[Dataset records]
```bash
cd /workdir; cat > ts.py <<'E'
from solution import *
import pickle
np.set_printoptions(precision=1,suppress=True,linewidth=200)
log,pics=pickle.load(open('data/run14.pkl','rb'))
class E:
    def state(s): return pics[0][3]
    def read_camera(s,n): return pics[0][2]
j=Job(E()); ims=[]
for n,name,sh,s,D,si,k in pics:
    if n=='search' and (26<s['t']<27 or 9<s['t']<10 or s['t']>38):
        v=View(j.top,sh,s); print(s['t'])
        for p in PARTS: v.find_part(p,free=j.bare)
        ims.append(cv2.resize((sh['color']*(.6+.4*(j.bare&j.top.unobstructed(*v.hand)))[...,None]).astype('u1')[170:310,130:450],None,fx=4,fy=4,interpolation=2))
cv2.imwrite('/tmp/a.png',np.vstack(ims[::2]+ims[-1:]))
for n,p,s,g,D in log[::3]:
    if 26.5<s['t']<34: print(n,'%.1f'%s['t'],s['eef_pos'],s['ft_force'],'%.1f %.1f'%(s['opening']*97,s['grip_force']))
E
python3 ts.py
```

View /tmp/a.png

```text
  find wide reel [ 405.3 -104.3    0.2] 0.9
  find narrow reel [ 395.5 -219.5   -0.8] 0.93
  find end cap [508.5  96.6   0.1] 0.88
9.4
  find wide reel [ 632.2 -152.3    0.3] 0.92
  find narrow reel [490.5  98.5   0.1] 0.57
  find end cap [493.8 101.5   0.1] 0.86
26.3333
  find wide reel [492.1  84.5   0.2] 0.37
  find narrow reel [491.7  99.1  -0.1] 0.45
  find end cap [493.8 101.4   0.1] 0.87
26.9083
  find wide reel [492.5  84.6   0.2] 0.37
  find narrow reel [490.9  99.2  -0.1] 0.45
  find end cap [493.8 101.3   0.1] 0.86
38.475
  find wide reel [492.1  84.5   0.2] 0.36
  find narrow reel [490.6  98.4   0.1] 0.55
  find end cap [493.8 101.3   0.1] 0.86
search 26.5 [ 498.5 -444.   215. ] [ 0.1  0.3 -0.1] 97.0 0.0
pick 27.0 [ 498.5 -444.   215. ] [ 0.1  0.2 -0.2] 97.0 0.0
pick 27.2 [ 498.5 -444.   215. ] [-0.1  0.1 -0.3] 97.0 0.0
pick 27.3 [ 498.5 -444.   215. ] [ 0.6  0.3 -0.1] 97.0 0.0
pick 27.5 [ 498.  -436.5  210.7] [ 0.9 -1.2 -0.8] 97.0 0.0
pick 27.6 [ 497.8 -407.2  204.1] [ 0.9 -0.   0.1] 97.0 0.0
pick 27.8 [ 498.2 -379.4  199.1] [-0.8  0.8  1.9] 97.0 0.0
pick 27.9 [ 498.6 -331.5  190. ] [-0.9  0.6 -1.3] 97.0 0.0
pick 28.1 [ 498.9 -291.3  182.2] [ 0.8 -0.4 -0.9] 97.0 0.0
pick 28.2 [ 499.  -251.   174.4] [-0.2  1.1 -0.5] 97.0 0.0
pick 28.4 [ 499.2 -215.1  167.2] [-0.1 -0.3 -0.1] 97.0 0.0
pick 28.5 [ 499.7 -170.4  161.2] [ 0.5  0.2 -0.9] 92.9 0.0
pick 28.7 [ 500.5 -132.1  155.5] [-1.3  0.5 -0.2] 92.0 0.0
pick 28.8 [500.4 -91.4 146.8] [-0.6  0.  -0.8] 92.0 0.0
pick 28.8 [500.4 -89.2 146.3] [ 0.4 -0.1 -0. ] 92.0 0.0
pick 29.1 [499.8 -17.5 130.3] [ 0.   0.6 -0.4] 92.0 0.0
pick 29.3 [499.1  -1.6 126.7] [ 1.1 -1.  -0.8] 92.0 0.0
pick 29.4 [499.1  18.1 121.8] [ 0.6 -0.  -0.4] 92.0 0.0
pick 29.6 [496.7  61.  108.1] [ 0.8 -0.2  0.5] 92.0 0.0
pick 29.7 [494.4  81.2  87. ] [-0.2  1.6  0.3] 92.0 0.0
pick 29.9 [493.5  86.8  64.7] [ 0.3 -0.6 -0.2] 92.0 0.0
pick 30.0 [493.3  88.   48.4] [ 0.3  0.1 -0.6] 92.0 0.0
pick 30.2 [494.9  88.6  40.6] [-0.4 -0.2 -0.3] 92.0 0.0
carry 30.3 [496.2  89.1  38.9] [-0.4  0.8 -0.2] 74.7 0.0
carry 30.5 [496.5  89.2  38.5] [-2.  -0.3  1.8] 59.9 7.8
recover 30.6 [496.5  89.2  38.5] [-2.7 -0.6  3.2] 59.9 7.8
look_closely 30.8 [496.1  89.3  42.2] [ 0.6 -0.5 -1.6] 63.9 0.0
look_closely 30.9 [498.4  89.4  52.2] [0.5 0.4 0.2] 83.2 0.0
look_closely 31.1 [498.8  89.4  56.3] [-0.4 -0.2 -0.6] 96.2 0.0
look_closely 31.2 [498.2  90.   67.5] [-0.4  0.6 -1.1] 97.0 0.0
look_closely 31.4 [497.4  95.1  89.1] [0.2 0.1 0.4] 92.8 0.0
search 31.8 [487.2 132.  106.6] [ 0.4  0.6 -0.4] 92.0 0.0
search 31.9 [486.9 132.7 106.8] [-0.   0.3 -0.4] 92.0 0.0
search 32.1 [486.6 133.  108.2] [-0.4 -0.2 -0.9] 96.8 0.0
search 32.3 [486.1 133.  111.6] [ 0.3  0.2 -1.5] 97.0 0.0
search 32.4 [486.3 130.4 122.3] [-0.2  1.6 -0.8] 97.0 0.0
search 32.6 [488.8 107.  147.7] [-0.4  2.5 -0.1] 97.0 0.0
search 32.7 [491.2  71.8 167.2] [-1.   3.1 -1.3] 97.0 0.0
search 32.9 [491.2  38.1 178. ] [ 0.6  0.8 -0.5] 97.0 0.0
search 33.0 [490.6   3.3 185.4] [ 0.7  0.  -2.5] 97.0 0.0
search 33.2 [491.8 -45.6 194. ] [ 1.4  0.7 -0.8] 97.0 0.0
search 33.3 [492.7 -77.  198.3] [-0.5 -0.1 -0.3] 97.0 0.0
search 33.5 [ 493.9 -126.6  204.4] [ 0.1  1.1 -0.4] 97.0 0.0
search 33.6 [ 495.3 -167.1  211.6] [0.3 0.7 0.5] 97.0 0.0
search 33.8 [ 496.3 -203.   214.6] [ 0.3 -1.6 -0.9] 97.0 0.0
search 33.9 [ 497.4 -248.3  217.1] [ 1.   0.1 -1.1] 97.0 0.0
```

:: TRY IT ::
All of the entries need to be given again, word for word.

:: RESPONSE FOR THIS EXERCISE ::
```bash
cd /workdir; cat > ts.py <<'E'
from solution import *
import pickle
np.set_printoptions(precision=1,suppress=True,linewidth=200)
log,pics=pickle.load(open('data/run14.pkl','rb'))
class E:
    def state(s): return pics[0][3]
    def read_camera(s,n): return pics[0][2]
j=Job(E()); ims=[]
for n,name,sh,s,D,si,k in pics:
    if n=='search' and (26<s['t']<27 or 9<s['t']<10 or s['t']>38):
        v=View(j.top,sh,s); print(s['t'])
        for p in PARTS: v.find_part(p,free=j.bare)
        ims.append(cv2.resize((sh['color']*(.6+.4*(j.bare&j.top.unobstructed(*v.hand)))[...,None]).astype('u1')[170:310,130:450],None,fx=4,fy=4,interpolation=2))
cv2.imwrite('/tmp/a.png',np.vstack(ims[::2]+ims[-1:]))
for n,p,s,g,D in log[::3]:
    if 26.5<s['t']<34: print(n,'%.1f'%s['t'],s['eef_pos'],s['ft_force'],'%.1f %.1f'%(s['opening']*97,s['grip_force']))
E
python3 ts.py
```

View /tmp/a.png

```text
  find wide reel [ 405.3 -104.3    0.2] 0.9
  find narrow reel [ 395.5 -219.5   -0.8] 0.93
  find end cap [508.5  96.6   0.1] 0.88
9.4
  find wide reel [ 632.2 -152.3    0.3] 0.92
  find narrow reel [490.5  98.5   0.1] 0.57
  find end cap [493.8 101.5   0.1] 0.86
26.3333
  find wide reel [492.1  84.5   0.2] 0.37
  find narrow reel [491.7  99.1  -0.1] 0.45
  find end cap [493.8 101.4   0.1] 0.87
26.9083
  find wide reel [492.5  84.6   0.2] 0.37
  find narrow reel [490.9  99.2  -0.1] 0.45
  find end cap [493.8 101.3   0.1] 0.86
38.475
  find wide reel [492.1  84.5   0.2] 0.36
  find narrow reel [490.6  98.4   0.1] 0.55
  find end cap [493.8 101.3   0.1] 0.86
search 26.5 [ 498.5 -444.   215. ] [ 0.1  0.3 -0.1] 97.0 0.0
pick 27.0 [ 498.5 -444.   215. ] [ 0.1  0.2 -0.2] 97.0 0.0
pick 27.2 [ 498.5 -444.   215. ] [-0.1  0.1 -0.3] 97.0 0.0
pick 27.3 [ 498.5 -444.   215. ] [ 0.6  0.3 -0.1] 97.0 0.0
pick 27.5 [ 498.  -436.5  210.7] [ 0.9 -1.2 -0.8] 97.0 0.0
pick 27.6 [ 497.8 -407.2  204.1] [ 0.9 -0.   0.1] 97.0 0.0
pick 27.8 [ 498.2 -379.4  199.1] [-0.8  0.8  1.9] 97.0 0.0
pick 27.9 [ 498.6 -331.5  190. ] [-0.9  0.6 -1.3] 97.0 0.0
pick 28.1 [ 498.9 -291.3  182.2] [ 0.8 -0.4 -0.9] 97.0 0.0
pick 28.2 [ 499.  -251.   174.4] [-0.2  1.1 -0.5] 97.0 0.0
pick 28.4 [ 499.2 -215.1  167.2] [-0.1 -0.3 -0.1] 97.0 0.0
pick 28.5 [ 499.7 -170.4  161.2] [ 0.5  0.2 -0.9] 92.9 0.0
pick 28.7 [ 500.5 -132.1  155.5] [-1.3  0.5 -0.2] 92.0 0.0
pick 28.8 [500.4 -91.4 146.8] [-0.6  0.  -0.8] 92.0 0.0
pick 28.8 [500.4 -89.2 146.3] [ 0.4 -0.1 -0. ] 92.0 0.0
pick 29.1 [499.8 -17.5 130.3] [ 0.   0.6 -0.4] 92.0 0.0
pick 29.3 [499.1  -1.6 126.7] [ 1.1 -1.  -0.8] 92.0 0.0
pick 29.4 [499.1  18.1 121.8] [ 0.6 -0.  -0.4] 92.0 0.0
pick 29.6 [496.7  61.  108.1] [ 0.8 -0.2  0.5] 92.0 0.0
pick 29.7 [494.4  81.2  87. ] [-0.2  1.6  0.3] 92.0 0.0
pick 29.9 [493.5  86.8  64.7] [ 0.3 -0.6 -0.2] 92.0 0.0
pick 30.0 [493.3  88.   48.4] [ 0.3  0.1 -0.6] 92.0 0.0
pick 30.2 [494.9  88.6  40.6] [-0.4 -0.2 -0.3] 92.0 0.0
carry 30.3 [496.2  89.1  38.9] [-0.4  0.8 -0.2] 74.7 0.0
carry 30.5 [496.5  89.2  38.5] [-2.  -0.3  1.8] 59.9 7.8
recover 30.6 [496.5  89.2  38.5] [-2.7 -0.6  3.2] 59.9 7.8
look_closely 30.8 [496.1  89.3  42.2] [ 0.6 -0.5 -1.6] 63.9 0.0
look_closely 30.9 [498.4  89.4  52.2] [0.5 0.4 0.2] 83.2 0.0
look_closely 31.1 [498.8  89.4  56.3] [-0.4 -0.2 -0.6] 96.2 0.0
look_closely 31.2 [498.2  90.   67.5] [-0.4  0.6 -1.1] 97.0 0.0
look_closely 31.4 [497.4  95.1  89.1] [0.2 0.1 0.4] 92.8 0.0
search 31.8 [487.2 132.  106.6] [ 0.4  0.6 -0.4] 92.0 0.0
search 31.9 [486.9 132.7 106.8] [-0.   0.3 -0.4] 92.0 0.0
search 32.1 [486.6 133.  108.2] [-0.4 -0.2 -0.9] 96.8 0.0
search 32.3 [486.1 133.  111.6] [ 0.3  0.2 -1.5] 97.0 0.0
search 32.4 [486.3 130.4 122.3] [-0.2  1.6 -0.8] 97.0 0.0
search 32.6 [488.8 107.  147.7] [-0.4  2.5 -0.1] 97.0 0.0
search 32.7 [491.2  71.8 167.2] [-1.   3.1 -1.3] 97.0 0.0
search 32.9 [491.2  38.1 178. ] [ 0.6  0.8 -0.5] 97.0 0.0
search 33.0 [490.6   3.3 185.4] [ 0.7  0.  -2.5] 97.0 0.0
search 33.2 [491.8 -45.6 194. ] [ 1.4  0.7 -0.8] 97.0 0.0
search 33.3 [492.7 -77.  198.3] [-0.5 -0.1 -0.3] 97.0 0.0
search 33.5 [ 493.9 -126.6  204.4] [ 0.1  1.1 -0.4] 97.0 0.0
search 33.6 [ 495.3 -167.1  211.6] [0.3 0.7 0.5] 97.0 0.0
search 33.8 [ 496.3 -203.   214.6] [ 0.3 -1.6 -0.9] 97.0 0.0
search 33.9 [ 497.4 -248.3  217.1] [ 1.   0.1 -1.1] 97.0 0.0
```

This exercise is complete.